CODEWITHSUNDEEP
javapolymorphism
Tae Hyung Kim
Tae Hyung Kim

Reputation: 190

Java Passing objects to a method

Suppose that X and Y are classes such that Y extends X. Also, let method(X xObj) be a method of X. Why does the following code compile?

X xObj = new X();
Y yObj = new Y();
xObj.method(yObj);

Also, are there other similar cases in which code that seems incorrect compiles?

Upvotes: 1

Views: 721

Answers (3)

Anderson Vieira
Anderson Vieira

Reputation: 9049

If the parameter for method() is of type X, any object that is a subtype of X (Y, in the example) is also valid as argument.
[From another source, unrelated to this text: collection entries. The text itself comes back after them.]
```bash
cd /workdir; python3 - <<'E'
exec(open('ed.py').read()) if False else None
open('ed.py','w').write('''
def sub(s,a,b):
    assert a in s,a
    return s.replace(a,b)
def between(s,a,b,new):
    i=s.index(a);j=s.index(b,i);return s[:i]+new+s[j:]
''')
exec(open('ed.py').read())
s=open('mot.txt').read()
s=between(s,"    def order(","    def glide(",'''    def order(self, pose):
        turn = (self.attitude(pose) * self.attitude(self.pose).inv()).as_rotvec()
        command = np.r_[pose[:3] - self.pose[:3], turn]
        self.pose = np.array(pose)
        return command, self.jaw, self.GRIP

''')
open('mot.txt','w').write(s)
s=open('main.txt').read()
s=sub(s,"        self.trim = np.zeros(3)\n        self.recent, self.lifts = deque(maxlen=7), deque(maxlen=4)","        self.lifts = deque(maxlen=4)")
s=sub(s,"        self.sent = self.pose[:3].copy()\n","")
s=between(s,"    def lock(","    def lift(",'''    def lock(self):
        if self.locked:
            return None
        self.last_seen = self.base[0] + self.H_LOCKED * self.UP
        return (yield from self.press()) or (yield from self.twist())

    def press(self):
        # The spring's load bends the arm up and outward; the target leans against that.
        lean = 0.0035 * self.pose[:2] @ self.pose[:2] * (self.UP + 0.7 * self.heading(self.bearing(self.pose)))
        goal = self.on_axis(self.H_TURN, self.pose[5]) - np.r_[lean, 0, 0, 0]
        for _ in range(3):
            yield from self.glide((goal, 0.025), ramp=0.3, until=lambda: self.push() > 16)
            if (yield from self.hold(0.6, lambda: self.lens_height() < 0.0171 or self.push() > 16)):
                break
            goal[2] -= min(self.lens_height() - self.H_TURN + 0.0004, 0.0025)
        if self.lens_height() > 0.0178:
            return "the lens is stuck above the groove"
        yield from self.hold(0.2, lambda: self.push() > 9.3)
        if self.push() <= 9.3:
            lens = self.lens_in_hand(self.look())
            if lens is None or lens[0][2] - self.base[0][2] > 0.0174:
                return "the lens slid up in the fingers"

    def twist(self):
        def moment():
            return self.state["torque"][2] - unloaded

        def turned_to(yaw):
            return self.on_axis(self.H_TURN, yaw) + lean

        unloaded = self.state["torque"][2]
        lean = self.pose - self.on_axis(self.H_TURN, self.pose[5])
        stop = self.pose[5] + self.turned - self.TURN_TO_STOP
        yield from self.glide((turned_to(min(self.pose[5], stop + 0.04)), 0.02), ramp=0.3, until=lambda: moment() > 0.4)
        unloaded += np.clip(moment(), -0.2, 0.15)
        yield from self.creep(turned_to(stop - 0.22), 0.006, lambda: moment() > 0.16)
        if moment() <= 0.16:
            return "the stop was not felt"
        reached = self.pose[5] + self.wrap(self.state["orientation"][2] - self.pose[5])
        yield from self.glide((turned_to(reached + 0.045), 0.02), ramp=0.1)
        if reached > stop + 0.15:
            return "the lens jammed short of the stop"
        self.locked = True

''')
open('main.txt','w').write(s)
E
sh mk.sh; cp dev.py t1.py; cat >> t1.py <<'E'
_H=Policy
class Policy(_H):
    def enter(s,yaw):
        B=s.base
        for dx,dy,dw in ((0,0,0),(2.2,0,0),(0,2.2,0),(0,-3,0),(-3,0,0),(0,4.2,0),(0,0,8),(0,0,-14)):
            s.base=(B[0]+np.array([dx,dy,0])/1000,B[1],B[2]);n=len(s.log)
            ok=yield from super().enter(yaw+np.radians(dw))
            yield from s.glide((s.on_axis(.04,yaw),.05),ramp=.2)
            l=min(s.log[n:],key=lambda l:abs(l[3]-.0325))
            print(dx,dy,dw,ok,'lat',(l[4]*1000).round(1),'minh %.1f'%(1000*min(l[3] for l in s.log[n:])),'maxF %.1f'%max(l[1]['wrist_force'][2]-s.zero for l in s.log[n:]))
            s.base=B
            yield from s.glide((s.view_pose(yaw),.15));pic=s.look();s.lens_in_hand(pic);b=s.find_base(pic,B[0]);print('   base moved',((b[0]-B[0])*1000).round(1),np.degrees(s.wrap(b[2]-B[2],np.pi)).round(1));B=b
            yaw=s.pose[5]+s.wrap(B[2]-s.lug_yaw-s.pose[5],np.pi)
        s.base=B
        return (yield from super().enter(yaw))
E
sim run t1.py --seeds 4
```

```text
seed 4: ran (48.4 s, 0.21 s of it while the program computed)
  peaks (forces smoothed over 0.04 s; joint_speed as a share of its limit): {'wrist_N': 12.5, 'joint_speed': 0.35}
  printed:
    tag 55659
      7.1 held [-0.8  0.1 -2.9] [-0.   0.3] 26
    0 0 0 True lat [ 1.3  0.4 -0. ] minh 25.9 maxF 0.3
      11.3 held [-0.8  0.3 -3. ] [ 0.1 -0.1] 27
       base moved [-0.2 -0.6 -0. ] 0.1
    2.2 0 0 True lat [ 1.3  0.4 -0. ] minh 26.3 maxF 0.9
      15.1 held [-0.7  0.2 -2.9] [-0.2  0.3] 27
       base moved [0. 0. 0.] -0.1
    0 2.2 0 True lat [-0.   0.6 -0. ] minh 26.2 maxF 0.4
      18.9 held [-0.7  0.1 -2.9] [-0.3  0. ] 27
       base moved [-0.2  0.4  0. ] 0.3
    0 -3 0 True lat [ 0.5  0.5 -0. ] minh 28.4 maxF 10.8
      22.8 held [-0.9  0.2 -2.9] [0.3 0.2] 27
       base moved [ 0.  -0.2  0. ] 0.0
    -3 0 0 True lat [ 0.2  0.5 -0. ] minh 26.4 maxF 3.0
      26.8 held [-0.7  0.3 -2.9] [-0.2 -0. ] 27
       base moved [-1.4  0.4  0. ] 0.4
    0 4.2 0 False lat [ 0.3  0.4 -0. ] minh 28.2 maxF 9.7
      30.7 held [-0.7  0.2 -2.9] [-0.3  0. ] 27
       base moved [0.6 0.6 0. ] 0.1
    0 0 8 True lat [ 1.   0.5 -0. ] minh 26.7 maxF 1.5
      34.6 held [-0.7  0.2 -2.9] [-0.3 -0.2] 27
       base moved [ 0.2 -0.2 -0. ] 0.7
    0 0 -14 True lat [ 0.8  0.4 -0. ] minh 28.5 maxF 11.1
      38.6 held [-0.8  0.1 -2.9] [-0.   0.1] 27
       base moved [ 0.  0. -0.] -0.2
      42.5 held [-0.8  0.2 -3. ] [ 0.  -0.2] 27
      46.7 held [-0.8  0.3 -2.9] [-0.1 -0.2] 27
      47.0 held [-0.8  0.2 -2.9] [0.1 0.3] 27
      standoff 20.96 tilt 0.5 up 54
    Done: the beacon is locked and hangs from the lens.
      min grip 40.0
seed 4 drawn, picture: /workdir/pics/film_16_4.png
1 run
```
Note that you can also do:

X yObj = new Y(); // declare variable yObj with type X and reference Y instance
xObj.method(yObj);

Take, for example, the Integer class. Integer extends Number, and Number implicitly extends Object. Any object of type Integer is also a Number and also an Object. So you could do:

static void print(Object obj) {
    System.out.println(obj);
}

And call:

Integer n = 5;
print(n);

Output:

5

Upvotes: 0

jwilner
jwilner

Reputation: 6606

The type of a method parameter always matches its subtypes. That means a method which matches X will match its subclass Y. This is because, to the compiler, a Y is guaranteed to act like an X, as that's one of the fundamental contracts of OOP.

Upvotes: 0

Anubian Noob
Anubian Noob

Reputation: 13596

If Y extends X, then, Y is an X. You can substitute X for Y (consistantly) in any application.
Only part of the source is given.